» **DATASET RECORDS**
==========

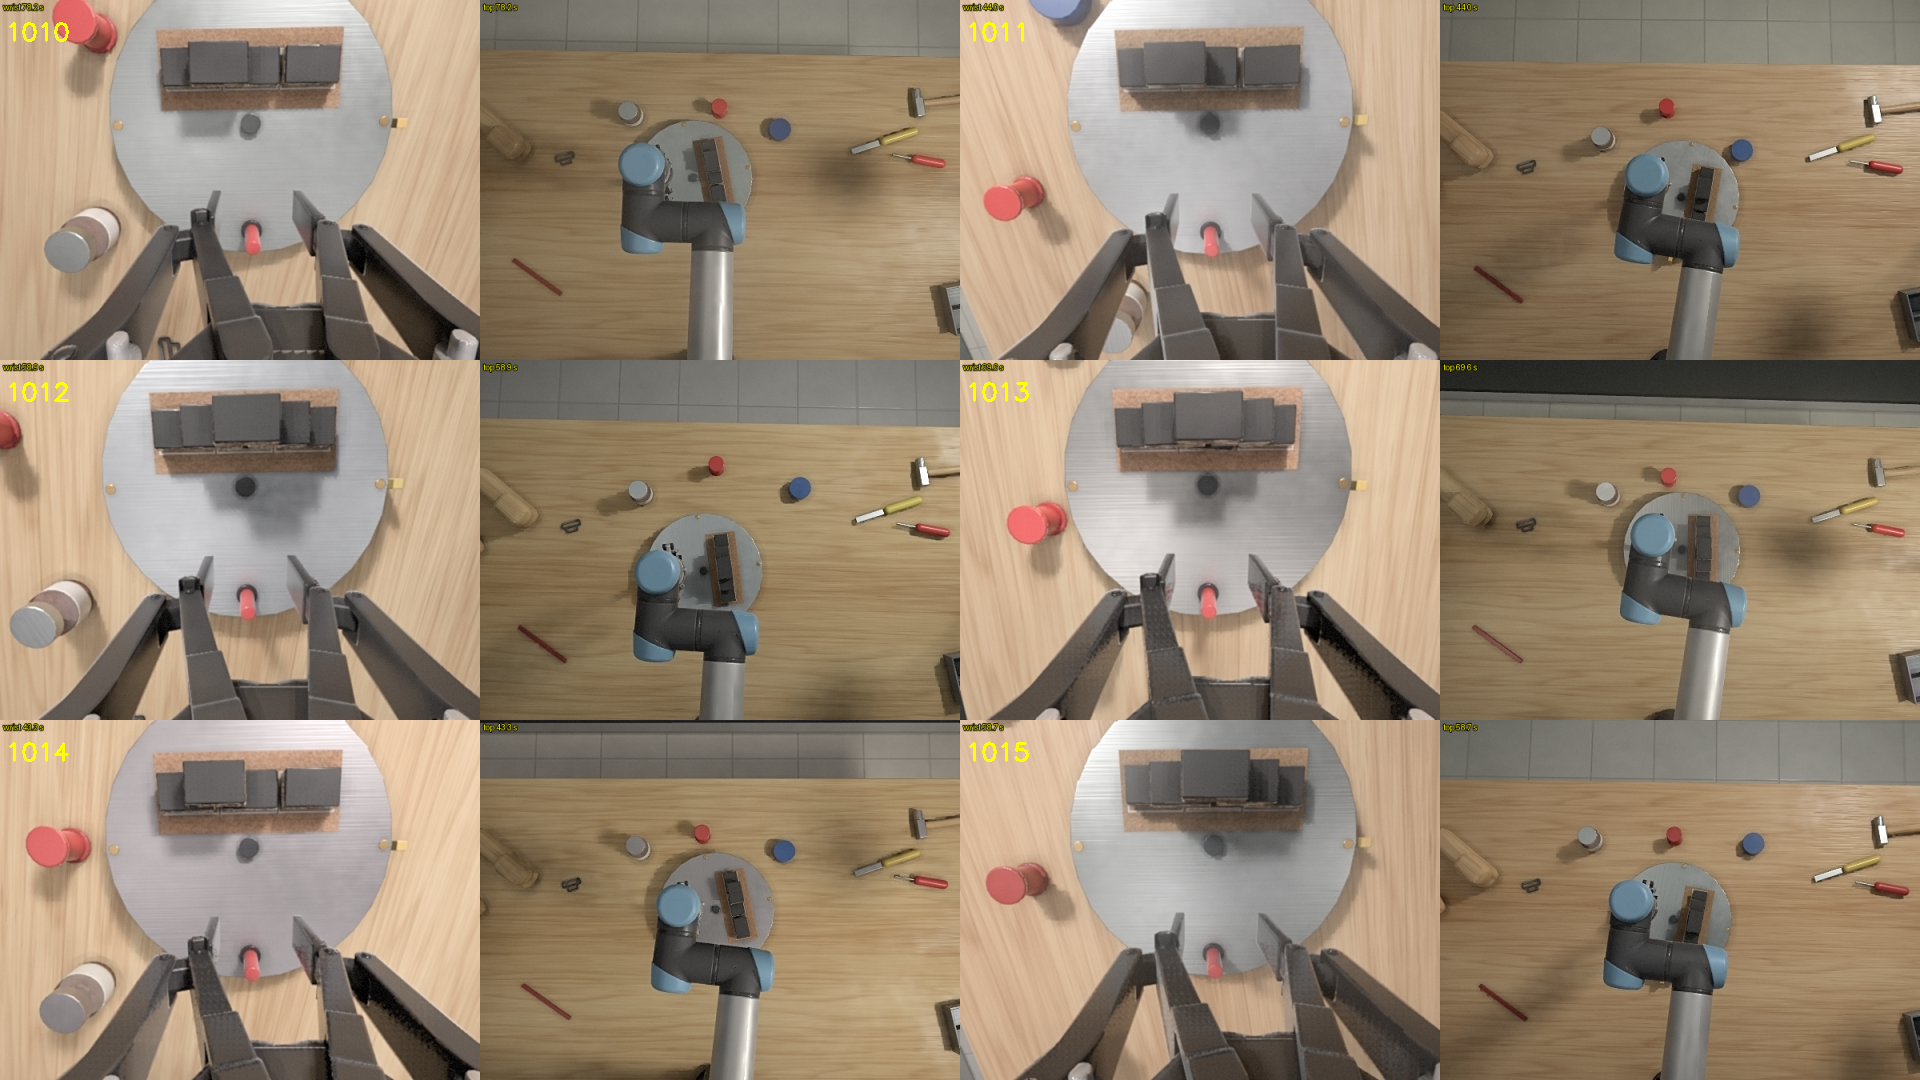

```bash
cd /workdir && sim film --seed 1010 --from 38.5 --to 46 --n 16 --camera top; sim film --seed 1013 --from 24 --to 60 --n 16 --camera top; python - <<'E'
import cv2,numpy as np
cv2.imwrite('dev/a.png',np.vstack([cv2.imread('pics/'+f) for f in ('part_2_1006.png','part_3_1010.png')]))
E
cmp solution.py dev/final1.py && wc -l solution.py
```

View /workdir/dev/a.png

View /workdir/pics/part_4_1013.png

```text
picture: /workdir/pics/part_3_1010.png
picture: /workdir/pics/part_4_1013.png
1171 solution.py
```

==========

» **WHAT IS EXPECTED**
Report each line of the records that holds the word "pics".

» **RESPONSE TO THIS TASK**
cv2.imwrite('dev/a.png',np.vstack([cv2.imread('pics/'+f) for f in ('part_2_1006.png','part_3_1010.png')]))
View /workdir/pics/part_4_1013.png
picture: /workdir/pics/part_3_1010.png
picture: /workdir/pics/part_4_1013.png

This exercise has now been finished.